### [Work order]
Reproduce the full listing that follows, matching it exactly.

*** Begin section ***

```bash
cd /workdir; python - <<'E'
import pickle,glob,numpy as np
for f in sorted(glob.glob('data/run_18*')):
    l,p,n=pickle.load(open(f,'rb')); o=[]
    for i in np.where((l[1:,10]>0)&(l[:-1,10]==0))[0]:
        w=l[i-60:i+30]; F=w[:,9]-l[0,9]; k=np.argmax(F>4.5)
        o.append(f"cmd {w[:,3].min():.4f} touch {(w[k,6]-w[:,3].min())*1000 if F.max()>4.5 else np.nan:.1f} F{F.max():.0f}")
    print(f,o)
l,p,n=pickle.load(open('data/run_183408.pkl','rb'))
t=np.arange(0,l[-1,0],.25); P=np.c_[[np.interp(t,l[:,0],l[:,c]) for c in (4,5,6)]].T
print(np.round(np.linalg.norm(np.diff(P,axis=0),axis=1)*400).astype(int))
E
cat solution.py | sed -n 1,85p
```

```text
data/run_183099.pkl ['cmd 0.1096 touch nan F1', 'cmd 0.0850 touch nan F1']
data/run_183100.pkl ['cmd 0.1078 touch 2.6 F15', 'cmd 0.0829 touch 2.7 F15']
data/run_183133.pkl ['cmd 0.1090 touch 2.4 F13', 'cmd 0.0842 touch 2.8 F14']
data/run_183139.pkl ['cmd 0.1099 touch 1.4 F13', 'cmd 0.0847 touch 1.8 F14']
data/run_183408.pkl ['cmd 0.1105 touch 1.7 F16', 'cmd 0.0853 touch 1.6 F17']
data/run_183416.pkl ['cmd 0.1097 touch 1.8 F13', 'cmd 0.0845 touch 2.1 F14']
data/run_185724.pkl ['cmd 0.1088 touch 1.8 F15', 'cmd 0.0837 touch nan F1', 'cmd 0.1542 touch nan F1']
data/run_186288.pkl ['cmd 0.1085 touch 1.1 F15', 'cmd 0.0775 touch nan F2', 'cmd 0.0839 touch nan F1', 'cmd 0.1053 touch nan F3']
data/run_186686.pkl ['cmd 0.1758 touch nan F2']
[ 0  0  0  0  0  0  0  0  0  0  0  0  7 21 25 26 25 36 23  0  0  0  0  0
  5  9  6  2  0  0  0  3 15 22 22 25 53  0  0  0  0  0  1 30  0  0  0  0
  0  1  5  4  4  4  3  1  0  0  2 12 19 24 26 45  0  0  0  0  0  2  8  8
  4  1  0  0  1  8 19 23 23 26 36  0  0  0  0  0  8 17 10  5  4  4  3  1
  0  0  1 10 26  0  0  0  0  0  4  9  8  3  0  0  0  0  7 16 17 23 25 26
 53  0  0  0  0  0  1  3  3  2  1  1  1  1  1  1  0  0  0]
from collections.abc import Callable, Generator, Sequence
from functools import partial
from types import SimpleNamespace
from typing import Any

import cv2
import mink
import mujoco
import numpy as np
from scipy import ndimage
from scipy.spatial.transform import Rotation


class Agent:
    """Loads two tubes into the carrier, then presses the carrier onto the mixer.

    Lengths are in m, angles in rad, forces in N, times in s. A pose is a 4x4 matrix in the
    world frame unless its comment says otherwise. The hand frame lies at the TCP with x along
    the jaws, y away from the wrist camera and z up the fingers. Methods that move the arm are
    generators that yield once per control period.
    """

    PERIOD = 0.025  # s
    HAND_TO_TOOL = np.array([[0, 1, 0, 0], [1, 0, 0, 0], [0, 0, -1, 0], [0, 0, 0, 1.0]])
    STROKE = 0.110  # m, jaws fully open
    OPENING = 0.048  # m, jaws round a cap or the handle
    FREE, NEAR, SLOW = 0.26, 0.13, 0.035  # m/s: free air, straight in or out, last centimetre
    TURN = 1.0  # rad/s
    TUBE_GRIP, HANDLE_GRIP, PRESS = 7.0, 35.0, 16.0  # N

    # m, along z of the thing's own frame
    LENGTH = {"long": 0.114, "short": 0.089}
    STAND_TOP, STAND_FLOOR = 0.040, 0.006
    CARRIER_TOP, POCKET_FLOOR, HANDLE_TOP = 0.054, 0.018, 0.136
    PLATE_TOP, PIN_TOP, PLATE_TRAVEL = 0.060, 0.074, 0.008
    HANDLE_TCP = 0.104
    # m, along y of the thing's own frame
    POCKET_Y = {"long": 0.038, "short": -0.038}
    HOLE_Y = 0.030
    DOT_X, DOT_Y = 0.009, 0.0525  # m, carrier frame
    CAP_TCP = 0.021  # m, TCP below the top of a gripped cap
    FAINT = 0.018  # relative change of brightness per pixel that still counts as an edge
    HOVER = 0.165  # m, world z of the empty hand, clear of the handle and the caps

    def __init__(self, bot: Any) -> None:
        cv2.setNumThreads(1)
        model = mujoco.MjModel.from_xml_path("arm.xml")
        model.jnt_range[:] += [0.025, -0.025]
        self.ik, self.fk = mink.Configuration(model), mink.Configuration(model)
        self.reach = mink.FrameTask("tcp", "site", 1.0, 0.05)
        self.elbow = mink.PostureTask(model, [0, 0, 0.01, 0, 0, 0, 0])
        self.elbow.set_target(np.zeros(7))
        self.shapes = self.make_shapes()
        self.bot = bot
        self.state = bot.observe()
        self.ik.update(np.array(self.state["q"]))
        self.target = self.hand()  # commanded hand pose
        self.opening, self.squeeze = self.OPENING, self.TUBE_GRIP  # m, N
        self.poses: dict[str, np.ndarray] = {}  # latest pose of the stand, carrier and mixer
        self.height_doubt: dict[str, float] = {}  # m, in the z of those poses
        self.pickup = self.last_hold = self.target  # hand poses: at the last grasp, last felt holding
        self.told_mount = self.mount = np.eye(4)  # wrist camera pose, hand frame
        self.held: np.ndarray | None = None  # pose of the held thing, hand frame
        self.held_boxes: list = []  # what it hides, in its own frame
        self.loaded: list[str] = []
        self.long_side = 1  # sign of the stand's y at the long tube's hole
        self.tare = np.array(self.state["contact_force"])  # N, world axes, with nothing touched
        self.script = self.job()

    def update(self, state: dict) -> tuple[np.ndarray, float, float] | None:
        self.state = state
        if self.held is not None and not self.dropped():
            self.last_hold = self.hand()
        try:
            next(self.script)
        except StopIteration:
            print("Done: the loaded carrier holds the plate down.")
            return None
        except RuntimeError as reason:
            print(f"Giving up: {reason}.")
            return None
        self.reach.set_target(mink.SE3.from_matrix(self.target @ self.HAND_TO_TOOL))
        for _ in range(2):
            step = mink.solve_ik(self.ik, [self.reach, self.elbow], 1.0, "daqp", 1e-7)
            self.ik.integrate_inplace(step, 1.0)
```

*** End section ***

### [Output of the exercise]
```bash
cd /workdir; python - <<'E'
import pickle,glob,numpy as np
for f in sorted(glob.glob('data/run_18*')):
    l,p,n=pickle.load(open(f,'rb')); o=[]
    for i in np.where((l[1:,10]>0)&(l[:-1,10]==0))[0]:
        w=l[i-60:i+30]; F=w[:,9]-l[0,9]; k=np.argmax(F>4.5)
        o.append(f"cmd {w[:,3].min():.4f} touch {(w[k,6]-w[:,3].min())*1000 if F.max()>4.5 else np.nan:.1f} F{F.max():.0f}")
    print(f,o)
l,p,n=pickle.load(open('data/run_183408.pkl','rb'))
t=np.arange(0,l[-1,0],.25); P=np.c_[[np.interp(t,l[:,0],l[:,c]) for c in (4,5,6)]].T
print(np.round(np.linalg.norm(np.diff(P,axis=0),axis=1)*400).astype(int))
E
cat solution.py | sed -n 1,85p
```

```text
data/run_183099.pkl ['cmd 0.1096 touch nan F1', 'cmd 0.0850 touch nan F1']
data/run_183100.pkl ['cmd 0.1078 touch 2.6 F15', 'cmd 0.0829 touch 2.7 F15']
data/run_183133.pkl ['cmd 0.1090 touch 2.4 F13', 'cmd 0.0842 touch 2.8 F14']
data/run_183139.pkl ['cmd 0.1099 touch 1.4 F13', 'cmd 0.0847 touch 1.8 F14']
data/run_183408.pkl ['cmd 0.1105 touch 1.7 F16', 'cmd 0.0853 touch 1.6 F17']
data/run_183416.pkl ['cmd 0.1097 touch 1.8 F13', 'cmd 0.0845 touch 2.1 F14']
data/run_185724.pkl ['cmd 0.1088 touch 1.8 F15', 'cmd 0.0837 touch nan F1', 'cmd 0.1542 touch nan F1']
data/run_186288.pkl ['cmd 0.1085 touch 1.1 F15', 'cmd 0.0775 touch nan F2', 'cmd 0.0839 touch nan F1', 'cmd 0.1053 touch nan F3']
data/run_186686.pkl ['cmd 0.1758 touch nan F2']
[ 0  0  0  0  0  0  0  0  0  0  0  0  7 21 25 26 25 36 23  0  0  0  0  0
  5  9  6  2  0  0  0  3 15 22 22 25 53  0  0  0  0  0  1 30  0  0  0  0
  0  1  5  4  4  4  3  1  0  0  2 12 19 24 26 45  0  0  0  0  0  2  8  8
  4  1  0  0  1  8 19 23 23 26 36  0  0  0  0  0  8 17 10  5  4  4  3  1
  0  0  1 10 26  0  0  0  0  0  4  9  8  3  0  0  0  0  7 16 17 23 25 26
 53  0  0  0  0  0  1  3  3  2  1  1  1  1  1  1  0  0  0]
from collections.abc import Callable, Generator, Sequence
from functools import partial
from types import SimpleNamespace
from typing import Any

import cv2
import mink
import mujoco
import numpy as np
from scipy import ndimage
from scipy.spatial.transform import Rotation


class Agent:
    """Loads two tubes into the carrier, then presses the carrier onto the mixer.

    Lengths are in m, angles in rad, forces in N, times in s. A pose is a 4x4 matrix in the
    world frame unless its comment says otherwise. The hand frame lies at the TCP with x along
    the jaws, y away from the wrist camera and z up the fingers. Methods that move the arm are
    generators that yield once per control period.
    """

    PERIOD = 0.025  # s
    HAND_TO_TOOL = np.array([[0, 1, 0, 0], [1, 0, 0, 0], [0, 0, -1, 0], [0, 0, 0, 1.0]])
    STROKE = 0.110  # m, jaws fully open
    OPENING = 0.048  # m, jaws round a cap or the handle
    FREE, NEAR, SLOW = 0.26, 0.13, 0.035  # m/s: free air, straight in or out, last centimetre
    TURN = 1.0  # rad/s
    TUBE_GRIP, HANDLE_GRIP, PRESS = 7.0, 35.0, 16.0  # N

    # m, along z of the thing's own frame
    LENGTH = {"long": 0.114, "short": 0.089}
    STAND_TOP, STAND_FLOOR = 0.040, 0.006
    CARRIER_TOP, POCKET_FLOOR, HANDLE_TOP = 0.054, 0.018, 0.136
    PLATE_TOP, PIN_TOP, PLATE_TRAVEL = 0.060, 0.074, 0.008
    HANDLE_TCP = 0.104
    # m, along y of the thing's own frame
    POCKET_Y = {"long": 0.038, "short": -0.038}
    HOLE_Y = 0.030
    DOT_X, DOT_Y = 0.009, 0.0525  # m, carrier frame
    CAP_TCP = 0.021  # m, TCP below the top of a gripped cap
    FAINT = 0.018  # relative change of brightness per pixel that still counts as an edge
    HOVER = 0.165  # m, world z of the empty hand, clear of the handle and the caps

    def __init__(self, bot: Any) -> None:
        cv2.setNumThreads(1)
        model = mujoco.MjModel.from_xml_path("arm.xml")
        model.jnt_range[:] += [0.025, -0.025]
        self.ik, self.fk = mink.Configuration(model), mink.Configuration(model)
        self.reach = mink.FrameTask("tcp", "site", 1.0, 0.05)
        self.elbow = mink.PostureTask(model, [0, 0, 0.01, 0, 0, 0, 0])
        self.elbow.set_target(np.zeros(7))
        self.shapes = self.make_shapes()
        self.bot = bot
        self.state = bot.observe()
        self.ik.update(np.array(self.state["q"]))
        self.target = self.hand()  # commanded hand pose
        self.opening, self.squeeze = self.OPENING, self.TUBE_GRIP  # m, N
        self.poses: dict[str, np.ndarray] = {}  # latest pose of the stand, carrier and mixer
        self.height_doubt: dict[str, float] = {}  # m, in the z of those poses
        self.pickup = self.last_hold = self.target  # hand poses: at the last grasp, last felt holding
        self.told_mount = self.mount = np.eye(4)  # wrist camera pose, hand frame
        self.held: np.ndarray | None = None  # pose of the held thing, hand frame
        self.held_boxes: list = []  # what it hides, in its own frame
        self.loaded: list[str] = []
        self.long_side = 1  # sign of the stand's y at the long tube's hole
        self.tare = np.array(self.state["contact_force"])  # N, world axes, with nothing touched
        self.script = self.job()

    def update(self, state: dict) -> tuple[np.ndarray, float, float] | None:
        self.state = state
        if self.held is not None and not self.dropped():
            self.last_hold = self.hand()
        try:
            next(self.script)
        except StopIteration:
            print("Done: the loaded carrier holds the plate down.")
            return None
        except RuntimeError as reason:
            print(f"Giving up: {reason}.")
            return None
        self.reach.set_target(mink.SE3.from_matrix(self.target @ self.HAND_TO_TOOL))
        for _ in range(2):
            step = mink.solve_ik(self.ik, [self.reach, self.elbow], 1.0, "daqp", 1e-7)
            self.ik.integrate_inplace(step, 1.0)
```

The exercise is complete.